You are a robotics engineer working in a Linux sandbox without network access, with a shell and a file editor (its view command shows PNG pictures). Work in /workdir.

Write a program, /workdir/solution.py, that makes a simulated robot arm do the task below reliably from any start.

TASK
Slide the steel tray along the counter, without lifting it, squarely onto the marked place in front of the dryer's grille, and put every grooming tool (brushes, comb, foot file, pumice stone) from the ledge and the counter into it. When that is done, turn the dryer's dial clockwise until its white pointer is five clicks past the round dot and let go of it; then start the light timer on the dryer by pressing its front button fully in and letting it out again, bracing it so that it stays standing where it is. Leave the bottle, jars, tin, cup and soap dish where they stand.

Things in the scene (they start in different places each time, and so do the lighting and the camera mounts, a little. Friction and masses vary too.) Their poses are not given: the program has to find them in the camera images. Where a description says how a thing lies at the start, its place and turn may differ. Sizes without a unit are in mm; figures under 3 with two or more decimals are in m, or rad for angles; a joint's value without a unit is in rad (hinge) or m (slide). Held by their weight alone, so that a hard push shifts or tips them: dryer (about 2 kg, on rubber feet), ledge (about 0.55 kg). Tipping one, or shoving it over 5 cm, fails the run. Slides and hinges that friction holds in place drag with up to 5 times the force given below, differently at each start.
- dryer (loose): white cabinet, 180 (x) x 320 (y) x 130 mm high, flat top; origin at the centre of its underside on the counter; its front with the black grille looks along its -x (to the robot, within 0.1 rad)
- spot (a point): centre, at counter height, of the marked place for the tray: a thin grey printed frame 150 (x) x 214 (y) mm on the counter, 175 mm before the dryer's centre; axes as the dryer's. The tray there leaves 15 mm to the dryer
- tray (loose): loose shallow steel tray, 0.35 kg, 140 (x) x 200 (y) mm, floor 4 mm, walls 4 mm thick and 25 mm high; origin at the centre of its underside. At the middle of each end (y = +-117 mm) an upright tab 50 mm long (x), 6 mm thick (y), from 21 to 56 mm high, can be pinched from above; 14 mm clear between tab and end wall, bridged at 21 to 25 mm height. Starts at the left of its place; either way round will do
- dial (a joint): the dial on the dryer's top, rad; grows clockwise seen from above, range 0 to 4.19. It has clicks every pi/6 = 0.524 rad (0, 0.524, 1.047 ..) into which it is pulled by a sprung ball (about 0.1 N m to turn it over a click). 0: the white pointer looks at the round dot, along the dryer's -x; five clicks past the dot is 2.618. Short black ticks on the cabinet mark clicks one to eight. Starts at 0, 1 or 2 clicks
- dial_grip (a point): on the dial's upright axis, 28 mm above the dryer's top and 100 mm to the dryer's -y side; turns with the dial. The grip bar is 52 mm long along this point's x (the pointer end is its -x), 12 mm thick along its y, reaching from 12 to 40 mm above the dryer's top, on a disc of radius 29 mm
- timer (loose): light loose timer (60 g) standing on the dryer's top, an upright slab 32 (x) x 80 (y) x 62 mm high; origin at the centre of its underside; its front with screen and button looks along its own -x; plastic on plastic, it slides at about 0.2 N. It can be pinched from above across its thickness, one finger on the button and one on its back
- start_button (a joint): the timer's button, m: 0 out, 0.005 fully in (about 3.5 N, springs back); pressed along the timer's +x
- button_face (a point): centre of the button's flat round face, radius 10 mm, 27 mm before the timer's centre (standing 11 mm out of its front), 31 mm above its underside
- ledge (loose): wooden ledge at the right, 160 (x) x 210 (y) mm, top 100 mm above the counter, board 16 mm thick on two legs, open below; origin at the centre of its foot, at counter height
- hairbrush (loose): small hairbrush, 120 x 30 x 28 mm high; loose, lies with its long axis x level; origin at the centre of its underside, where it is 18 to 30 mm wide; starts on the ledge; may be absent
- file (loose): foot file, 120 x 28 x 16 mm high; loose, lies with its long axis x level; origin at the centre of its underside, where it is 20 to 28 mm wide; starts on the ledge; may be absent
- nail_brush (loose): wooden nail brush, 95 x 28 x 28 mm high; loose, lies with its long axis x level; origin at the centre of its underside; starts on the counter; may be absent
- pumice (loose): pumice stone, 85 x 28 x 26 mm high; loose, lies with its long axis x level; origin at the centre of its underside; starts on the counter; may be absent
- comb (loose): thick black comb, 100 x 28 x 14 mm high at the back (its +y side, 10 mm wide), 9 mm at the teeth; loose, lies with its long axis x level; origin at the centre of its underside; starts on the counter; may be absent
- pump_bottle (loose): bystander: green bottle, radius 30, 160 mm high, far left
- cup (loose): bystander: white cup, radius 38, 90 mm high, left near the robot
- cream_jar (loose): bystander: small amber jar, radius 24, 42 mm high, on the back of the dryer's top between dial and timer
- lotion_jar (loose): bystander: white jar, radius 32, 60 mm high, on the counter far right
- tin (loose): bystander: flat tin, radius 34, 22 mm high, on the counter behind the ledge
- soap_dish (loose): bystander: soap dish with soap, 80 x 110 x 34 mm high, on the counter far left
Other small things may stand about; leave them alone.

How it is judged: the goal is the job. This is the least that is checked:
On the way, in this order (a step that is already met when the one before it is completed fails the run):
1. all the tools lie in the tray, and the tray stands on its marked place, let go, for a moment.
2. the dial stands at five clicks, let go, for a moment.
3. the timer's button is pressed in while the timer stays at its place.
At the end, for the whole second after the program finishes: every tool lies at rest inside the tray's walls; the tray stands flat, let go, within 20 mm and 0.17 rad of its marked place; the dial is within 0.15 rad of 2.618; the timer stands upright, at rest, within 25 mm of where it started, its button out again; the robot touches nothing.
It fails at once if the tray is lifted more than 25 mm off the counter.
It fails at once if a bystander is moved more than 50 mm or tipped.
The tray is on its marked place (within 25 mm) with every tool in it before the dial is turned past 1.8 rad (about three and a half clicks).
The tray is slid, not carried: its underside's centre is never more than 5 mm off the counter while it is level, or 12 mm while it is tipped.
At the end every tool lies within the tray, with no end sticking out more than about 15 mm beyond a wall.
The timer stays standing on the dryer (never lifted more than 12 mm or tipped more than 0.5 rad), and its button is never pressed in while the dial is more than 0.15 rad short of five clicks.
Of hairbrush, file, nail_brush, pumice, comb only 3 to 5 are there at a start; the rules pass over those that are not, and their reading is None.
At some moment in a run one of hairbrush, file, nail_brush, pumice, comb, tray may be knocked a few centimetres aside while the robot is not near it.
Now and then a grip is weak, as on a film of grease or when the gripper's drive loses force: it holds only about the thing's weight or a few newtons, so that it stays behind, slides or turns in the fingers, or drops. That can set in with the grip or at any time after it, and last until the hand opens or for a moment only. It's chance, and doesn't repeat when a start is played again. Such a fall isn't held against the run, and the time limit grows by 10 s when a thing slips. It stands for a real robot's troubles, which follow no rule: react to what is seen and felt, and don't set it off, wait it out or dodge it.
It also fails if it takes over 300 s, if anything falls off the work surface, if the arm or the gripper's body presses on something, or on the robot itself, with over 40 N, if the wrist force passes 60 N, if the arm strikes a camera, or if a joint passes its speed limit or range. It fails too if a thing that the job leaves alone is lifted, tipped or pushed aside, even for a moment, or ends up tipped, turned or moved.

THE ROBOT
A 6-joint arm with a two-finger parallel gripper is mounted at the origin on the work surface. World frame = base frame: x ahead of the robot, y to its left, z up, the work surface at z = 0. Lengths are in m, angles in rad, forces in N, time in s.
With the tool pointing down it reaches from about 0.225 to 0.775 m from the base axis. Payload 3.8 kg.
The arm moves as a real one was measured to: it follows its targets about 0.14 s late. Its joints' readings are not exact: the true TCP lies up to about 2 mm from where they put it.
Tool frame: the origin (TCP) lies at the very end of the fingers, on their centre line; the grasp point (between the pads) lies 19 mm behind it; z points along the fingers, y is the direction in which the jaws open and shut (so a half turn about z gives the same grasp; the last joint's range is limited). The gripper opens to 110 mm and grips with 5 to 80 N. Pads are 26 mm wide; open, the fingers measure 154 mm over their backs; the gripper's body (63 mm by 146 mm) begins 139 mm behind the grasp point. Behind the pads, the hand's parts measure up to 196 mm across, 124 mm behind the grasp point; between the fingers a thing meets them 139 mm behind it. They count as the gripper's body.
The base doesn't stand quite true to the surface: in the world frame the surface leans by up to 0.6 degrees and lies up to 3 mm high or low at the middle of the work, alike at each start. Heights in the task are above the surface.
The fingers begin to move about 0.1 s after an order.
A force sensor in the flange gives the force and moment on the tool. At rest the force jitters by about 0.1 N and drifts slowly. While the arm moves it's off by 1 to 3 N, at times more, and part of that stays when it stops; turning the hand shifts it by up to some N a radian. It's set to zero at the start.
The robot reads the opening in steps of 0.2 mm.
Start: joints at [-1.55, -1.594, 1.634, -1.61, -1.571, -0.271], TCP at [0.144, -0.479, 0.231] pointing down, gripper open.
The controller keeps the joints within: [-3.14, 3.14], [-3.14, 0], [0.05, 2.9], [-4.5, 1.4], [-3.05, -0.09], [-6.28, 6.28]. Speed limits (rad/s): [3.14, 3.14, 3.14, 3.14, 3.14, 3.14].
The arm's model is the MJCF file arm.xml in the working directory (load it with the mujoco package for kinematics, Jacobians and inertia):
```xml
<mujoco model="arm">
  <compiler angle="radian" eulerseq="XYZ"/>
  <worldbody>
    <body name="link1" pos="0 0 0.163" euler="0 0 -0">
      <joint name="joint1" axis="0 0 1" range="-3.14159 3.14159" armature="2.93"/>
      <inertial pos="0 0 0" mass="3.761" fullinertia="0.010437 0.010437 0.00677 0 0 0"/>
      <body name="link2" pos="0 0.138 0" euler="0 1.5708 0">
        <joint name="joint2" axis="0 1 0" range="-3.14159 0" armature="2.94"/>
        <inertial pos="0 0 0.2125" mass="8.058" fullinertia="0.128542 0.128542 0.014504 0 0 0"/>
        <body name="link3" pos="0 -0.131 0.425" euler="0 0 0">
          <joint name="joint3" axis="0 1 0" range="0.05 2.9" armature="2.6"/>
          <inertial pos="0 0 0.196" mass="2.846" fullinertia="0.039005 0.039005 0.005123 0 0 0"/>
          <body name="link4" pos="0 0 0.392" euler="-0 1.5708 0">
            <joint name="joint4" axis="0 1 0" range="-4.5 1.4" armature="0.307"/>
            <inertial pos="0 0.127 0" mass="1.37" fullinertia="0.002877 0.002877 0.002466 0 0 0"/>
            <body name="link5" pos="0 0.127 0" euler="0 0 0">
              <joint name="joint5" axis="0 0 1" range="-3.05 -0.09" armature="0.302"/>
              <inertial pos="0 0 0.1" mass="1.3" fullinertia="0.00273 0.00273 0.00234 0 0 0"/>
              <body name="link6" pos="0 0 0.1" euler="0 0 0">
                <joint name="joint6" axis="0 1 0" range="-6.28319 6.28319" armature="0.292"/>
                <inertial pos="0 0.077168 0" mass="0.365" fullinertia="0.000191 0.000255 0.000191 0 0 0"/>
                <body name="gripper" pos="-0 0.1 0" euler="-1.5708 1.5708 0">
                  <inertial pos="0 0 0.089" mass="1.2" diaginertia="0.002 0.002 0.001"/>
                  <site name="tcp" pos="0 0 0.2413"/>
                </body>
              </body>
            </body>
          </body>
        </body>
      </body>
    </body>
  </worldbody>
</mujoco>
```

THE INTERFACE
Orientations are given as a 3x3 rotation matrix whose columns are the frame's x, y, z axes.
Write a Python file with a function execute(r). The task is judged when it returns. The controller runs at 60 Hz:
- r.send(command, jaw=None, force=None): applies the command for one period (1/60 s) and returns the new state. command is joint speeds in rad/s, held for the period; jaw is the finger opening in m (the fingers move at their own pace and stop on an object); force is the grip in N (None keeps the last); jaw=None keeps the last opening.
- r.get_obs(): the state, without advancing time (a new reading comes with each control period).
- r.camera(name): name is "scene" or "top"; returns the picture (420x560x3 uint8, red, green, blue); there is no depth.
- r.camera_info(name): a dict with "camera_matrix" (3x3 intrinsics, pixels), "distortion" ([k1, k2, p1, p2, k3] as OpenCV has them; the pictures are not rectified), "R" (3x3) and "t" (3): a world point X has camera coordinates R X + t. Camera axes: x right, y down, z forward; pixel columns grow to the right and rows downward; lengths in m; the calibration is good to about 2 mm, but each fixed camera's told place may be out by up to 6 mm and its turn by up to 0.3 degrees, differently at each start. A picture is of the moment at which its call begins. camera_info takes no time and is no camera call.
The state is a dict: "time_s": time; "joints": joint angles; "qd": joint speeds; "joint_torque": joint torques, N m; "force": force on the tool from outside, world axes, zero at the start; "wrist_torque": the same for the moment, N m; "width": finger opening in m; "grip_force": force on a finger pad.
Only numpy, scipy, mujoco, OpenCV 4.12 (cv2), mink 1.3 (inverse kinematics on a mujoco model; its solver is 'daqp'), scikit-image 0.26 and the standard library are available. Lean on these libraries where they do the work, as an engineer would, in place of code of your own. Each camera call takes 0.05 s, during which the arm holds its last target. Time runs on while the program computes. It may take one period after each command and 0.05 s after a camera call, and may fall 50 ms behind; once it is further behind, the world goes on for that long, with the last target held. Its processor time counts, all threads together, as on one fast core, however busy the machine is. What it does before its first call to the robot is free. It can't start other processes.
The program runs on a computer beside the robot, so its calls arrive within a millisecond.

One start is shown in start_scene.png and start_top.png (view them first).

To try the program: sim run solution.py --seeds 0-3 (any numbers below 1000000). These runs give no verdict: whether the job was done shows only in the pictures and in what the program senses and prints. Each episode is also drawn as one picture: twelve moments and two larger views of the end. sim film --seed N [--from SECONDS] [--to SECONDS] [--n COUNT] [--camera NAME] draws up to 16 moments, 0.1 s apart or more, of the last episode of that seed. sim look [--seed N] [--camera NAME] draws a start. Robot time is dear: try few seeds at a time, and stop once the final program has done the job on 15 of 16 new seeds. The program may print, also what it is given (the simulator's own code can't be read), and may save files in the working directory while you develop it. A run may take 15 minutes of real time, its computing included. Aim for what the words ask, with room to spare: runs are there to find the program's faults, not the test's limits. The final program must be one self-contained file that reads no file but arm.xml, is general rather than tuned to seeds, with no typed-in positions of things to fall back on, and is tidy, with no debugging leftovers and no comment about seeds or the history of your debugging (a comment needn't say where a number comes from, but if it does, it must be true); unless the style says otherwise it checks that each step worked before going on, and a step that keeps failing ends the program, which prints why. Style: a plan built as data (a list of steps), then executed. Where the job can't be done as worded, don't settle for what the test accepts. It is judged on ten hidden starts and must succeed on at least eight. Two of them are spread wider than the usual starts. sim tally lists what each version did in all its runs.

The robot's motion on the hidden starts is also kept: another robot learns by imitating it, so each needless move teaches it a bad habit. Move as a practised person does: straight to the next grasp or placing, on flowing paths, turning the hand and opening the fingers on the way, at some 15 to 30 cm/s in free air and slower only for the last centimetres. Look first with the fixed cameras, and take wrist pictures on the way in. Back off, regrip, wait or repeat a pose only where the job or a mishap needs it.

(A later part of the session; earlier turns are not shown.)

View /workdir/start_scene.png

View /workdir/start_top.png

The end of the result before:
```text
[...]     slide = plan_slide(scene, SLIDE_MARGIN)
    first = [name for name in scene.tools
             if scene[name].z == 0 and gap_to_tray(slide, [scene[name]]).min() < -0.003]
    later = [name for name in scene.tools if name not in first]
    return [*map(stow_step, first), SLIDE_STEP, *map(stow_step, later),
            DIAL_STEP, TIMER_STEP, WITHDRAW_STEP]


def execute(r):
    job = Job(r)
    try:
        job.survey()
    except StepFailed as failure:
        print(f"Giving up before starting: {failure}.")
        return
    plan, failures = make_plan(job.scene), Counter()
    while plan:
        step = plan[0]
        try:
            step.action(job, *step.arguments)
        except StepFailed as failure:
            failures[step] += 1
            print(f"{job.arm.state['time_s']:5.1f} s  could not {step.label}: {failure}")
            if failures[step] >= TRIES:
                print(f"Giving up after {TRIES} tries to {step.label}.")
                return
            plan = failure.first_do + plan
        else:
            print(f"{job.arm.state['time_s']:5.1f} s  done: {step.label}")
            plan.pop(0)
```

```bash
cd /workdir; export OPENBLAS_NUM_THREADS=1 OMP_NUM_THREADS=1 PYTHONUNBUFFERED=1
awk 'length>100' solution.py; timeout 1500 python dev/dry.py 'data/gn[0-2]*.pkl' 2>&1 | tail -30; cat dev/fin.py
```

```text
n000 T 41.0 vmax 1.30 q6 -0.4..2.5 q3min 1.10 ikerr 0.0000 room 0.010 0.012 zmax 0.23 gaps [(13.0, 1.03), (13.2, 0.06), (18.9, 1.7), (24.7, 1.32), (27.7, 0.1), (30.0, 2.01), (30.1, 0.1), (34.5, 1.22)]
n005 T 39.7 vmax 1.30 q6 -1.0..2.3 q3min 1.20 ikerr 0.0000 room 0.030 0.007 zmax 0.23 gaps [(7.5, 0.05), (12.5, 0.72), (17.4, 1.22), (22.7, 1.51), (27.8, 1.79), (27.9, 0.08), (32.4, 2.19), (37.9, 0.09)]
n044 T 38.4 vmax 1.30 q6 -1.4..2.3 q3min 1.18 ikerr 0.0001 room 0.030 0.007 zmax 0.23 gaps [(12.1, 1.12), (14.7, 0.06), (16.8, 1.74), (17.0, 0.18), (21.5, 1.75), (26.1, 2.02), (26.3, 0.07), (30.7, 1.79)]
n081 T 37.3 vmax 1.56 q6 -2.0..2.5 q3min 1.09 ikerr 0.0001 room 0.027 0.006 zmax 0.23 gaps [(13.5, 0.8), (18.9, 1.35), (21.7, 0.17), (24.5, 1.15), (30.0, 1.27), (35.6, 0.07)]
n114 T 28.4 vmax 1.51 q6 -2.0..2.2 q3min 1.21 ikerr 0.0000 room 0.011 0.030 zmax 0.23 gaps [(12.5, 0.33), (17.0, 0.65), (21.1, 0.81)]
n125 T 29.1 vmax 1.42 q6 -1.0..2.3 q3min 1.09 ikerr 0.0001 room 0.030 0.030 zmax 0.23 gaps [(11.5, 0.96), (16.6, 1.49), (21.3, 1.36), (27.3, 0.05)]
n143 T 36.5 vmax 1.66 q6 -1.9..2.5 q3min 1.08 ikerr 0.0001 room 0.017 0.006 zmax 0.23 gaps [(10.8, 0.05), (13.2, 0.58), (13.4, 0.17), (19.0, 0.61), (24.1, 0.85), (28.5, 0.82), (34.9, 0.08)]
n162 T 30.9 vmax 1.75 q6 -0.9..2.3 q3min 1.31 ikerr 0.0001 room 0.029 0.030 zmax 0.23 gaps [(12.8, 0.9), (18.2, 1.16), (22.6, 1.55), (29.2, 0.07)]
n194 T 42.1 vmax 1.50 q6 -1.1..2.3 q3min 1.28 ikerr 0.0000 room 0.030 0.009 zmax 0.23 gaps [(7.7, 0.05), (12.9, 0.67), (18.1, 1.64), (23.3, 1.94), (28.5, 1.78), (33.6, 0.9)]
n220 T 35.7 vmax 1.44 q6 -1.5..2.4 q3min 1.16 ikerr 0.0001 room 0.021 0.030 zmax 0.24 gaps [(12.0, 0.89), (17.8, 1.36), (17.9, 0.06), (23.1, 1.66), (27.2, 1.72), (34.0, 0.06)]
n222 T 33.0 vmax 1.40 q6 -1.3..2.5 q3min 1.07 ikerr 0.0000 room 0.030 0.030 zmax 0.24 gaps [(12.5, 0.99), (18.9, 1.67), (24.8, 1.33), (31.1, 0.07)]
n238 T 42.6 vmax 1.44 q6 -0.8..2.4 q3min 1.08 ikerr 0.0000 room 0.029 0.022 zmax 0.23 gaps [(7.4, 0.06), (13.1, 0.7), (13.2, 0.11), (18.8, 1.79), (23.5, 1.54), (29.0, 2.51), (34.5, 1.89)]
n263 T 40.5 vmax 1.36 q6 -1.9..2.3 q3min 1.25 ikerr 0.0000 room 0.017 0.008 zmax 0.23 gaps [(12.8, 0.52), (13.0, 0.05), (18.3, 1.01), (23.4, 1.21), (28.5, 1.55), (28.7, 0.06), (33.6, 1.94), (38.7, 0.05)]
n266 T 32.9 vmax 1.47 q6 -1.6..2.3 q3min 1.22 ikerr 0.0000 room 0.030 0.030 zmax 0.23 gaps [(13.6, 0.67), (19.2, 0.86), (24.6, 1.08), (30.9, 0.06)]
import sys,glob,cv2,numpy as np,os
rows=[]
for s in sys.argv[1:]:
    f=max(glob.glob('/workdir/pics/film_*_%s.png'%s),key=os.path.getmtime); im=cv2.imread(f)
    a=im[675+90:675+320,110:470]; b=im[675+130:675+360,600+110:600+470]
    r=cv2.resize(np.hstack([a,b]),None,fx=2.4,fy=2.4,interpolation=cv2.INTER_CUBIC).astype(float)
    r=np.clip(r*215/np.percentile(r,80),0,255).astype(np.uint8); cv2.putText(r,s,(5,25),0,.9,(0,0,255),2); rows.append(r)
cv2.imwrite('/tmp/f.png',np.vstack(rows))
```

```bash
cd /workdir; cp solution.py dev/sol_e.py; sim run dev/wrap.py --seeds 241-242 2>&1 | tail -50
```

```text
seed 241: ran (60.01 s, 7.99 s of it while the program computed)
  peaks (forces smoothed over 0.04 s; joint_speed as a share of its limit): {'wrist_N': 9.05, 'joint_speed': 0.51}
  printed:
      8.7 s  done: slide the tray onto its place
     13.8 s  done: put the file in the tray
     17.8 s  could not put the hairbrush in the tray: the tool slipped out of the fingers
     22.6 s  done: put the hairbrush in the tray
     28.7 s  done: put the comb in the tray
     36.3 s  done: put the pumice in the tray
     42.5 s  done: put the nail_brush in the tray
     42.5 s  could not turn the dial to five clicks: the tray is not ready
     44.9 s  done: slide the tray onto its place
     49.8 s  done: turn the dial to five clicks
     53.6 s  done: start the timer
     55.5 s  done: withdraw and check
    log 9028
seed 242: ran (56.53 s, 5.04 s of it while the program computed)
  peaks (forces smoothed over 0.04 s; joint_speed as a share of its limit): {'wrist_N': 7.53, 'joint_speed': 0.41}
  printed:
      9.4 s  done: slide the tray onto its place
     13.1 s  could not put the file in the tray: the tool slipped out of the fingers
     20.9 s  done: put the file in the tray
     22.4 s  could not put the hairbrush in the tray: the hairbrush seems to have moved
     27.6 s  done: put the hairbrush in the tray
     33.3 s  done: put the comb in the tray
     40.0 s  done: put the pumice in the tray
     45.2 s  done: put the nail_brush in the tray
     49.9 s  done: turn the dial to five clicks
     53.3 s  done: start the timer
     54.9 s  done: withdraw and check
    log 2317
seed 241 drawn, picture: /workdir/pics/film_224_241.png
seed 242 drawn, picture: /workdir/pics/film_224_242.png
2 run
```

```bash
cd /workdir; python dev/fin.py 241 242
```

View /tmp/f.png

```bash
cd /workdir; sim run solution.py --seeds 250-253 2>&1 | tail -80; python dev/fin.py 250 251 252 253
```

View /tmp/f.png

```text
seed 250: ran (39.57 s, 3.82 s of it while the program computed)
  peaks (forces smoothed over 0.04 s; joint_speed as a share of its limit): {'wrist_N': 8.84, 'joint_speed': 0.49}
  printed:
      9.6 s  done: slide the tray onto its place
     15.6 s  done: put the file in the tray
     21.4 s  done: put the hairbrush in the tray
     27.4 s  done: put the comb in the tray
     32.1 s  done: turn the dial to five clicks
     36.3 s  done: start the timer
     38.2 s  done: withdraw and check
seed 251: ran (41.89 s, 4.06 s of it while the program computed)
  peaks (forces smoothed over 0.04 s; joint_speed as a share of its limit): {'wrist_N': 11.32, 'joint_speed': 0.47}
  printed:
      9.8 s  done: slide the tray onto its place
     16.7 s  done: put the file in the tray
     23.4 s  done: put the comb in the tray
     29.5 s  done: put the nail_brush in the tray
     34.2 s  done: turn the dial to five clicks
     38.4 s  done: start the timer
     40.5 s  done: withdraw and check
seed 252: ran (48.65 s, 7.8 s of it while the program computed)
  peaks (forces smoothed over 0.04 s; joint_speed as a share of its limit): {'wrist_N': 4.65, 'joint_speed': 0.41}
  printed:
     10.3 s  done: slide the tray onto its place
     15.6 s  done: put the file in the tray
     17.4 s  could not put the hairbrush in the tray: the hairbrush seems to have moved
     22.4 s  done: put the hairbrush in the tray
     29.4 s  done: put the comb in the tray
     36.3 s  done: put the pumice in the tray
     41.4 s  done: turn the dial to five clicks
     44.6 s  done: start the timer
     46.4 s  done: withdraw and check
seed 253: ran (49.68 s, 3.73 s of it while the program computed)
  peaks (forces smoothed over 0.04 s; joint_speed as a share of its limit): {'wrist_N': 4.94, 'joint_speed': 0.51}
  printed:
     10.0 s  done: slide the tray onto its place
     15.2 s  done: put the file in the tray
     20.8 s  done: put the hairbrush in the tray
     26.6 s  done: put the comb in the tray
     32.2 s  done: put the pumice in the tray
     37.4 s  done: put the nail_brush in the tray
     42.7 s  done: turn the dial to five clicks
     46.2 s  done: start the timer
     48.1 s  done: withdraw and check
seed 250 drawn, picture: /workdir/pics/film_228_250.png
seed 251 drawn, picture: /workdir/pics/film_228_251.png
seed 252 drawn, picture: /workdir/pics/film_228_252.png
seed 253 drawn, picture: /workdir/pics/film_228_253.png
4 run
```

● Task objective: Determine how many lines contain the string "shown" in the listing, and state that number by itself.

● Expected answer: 2